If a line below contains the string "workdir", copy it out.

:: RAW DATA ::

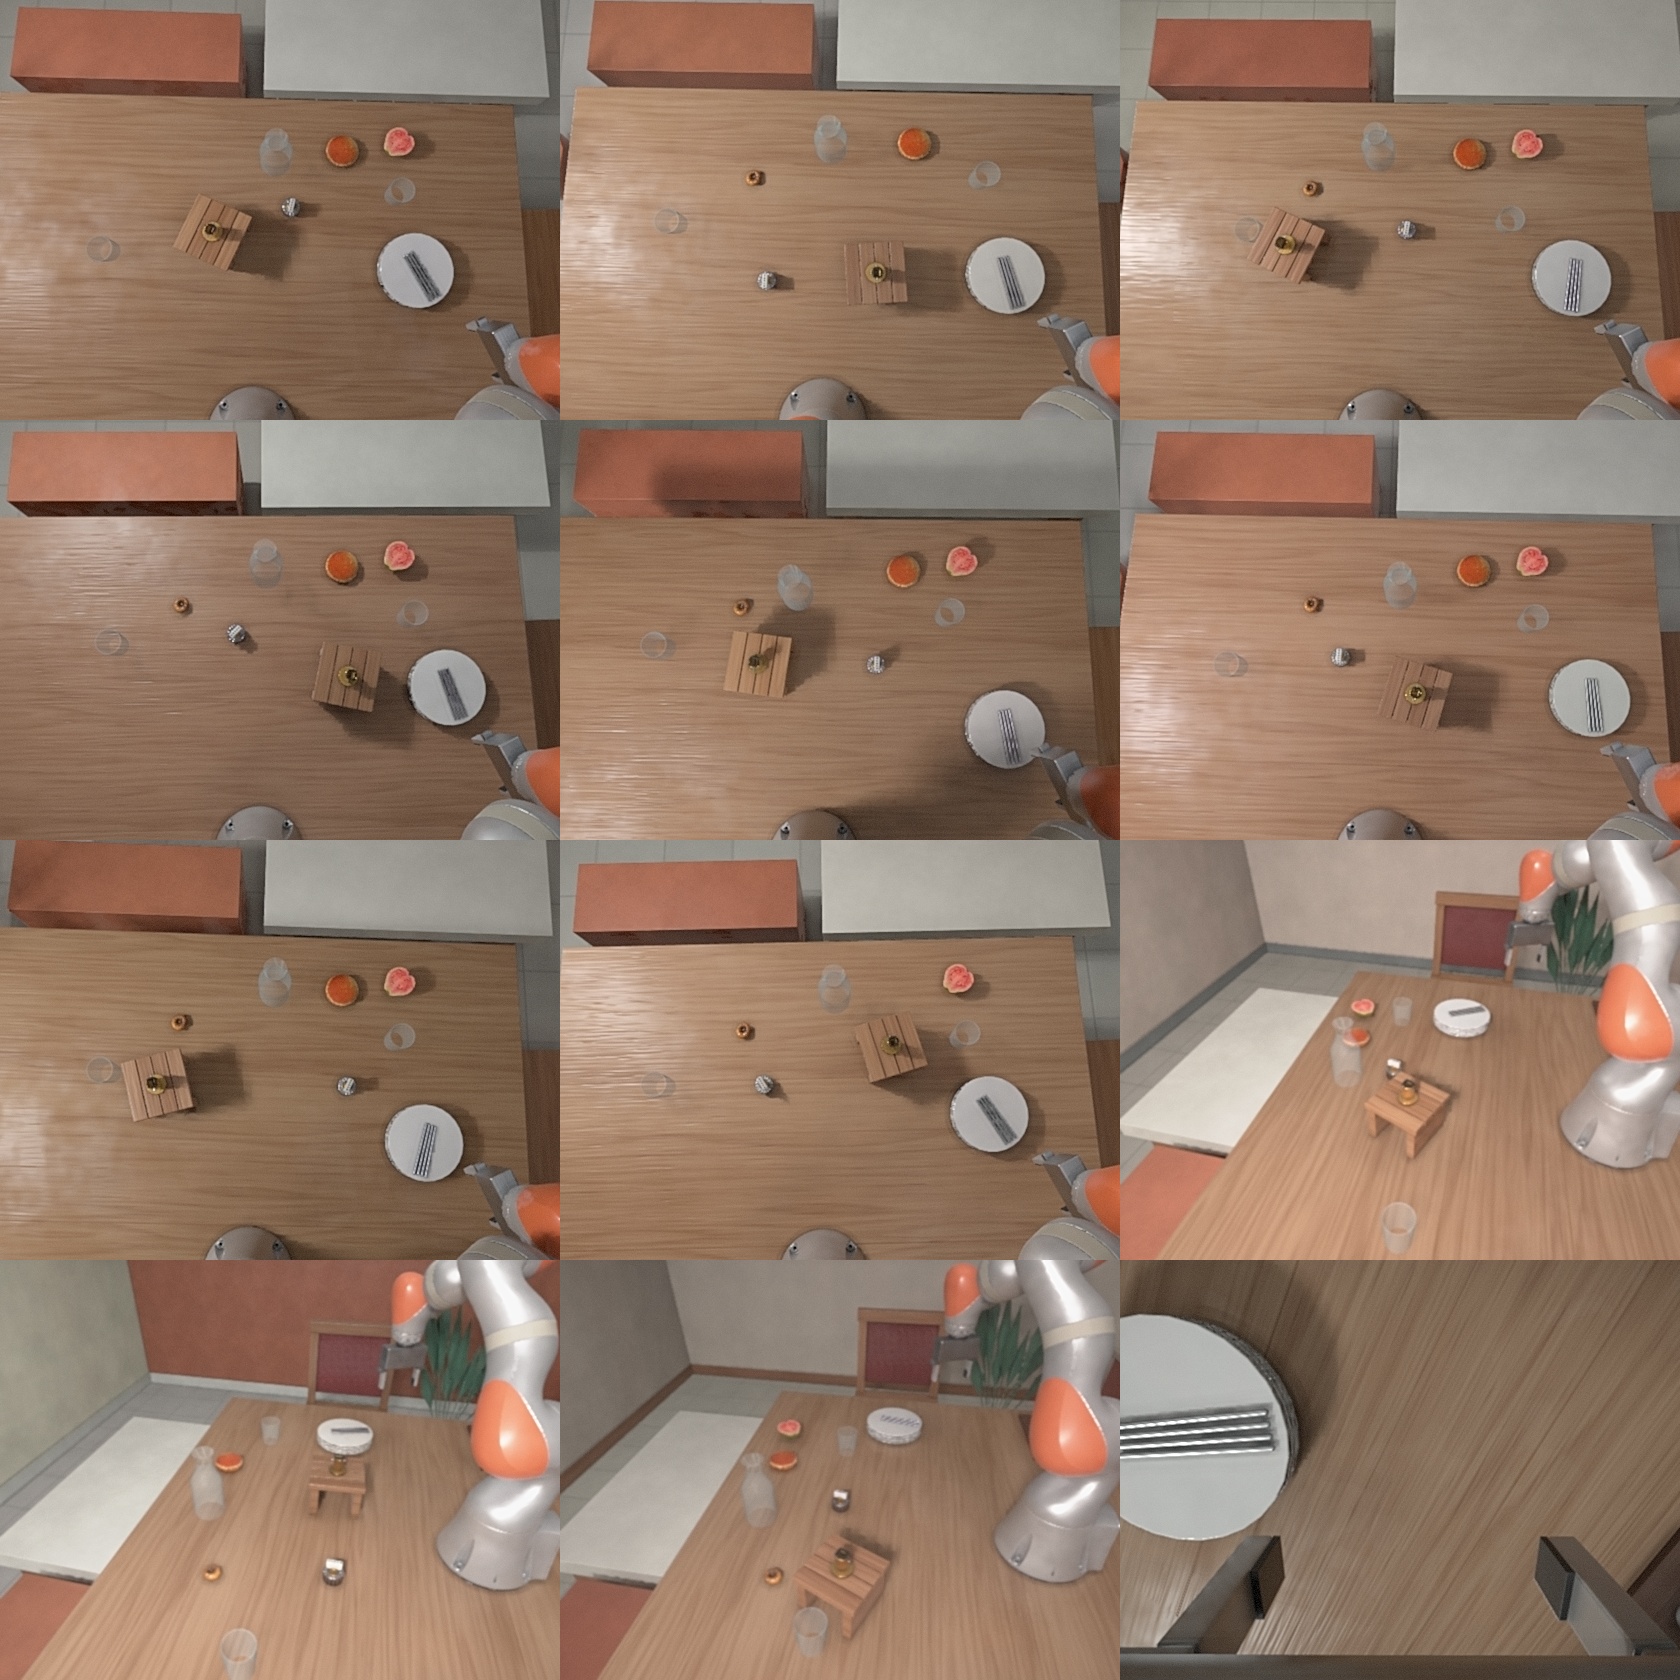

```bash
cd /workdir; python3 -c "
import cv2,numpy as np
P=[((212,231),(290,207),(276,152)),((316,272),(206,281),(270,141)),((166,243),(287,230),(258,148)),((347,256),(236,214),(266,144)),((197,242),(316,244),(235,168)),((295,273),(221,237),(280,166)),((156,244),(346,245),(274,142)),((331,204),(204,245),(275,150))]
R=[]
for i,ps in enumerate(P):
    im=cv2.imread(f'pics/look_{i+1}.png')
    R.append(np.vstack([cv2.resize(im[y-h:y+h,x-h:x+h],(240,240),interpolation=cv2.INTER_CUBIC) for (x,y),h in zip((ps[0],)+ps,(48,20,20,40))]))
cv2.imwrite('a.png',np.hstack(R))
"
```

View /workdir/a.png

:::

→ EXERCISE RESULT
cd /workdir; python3 -c "
View /workdir/a.png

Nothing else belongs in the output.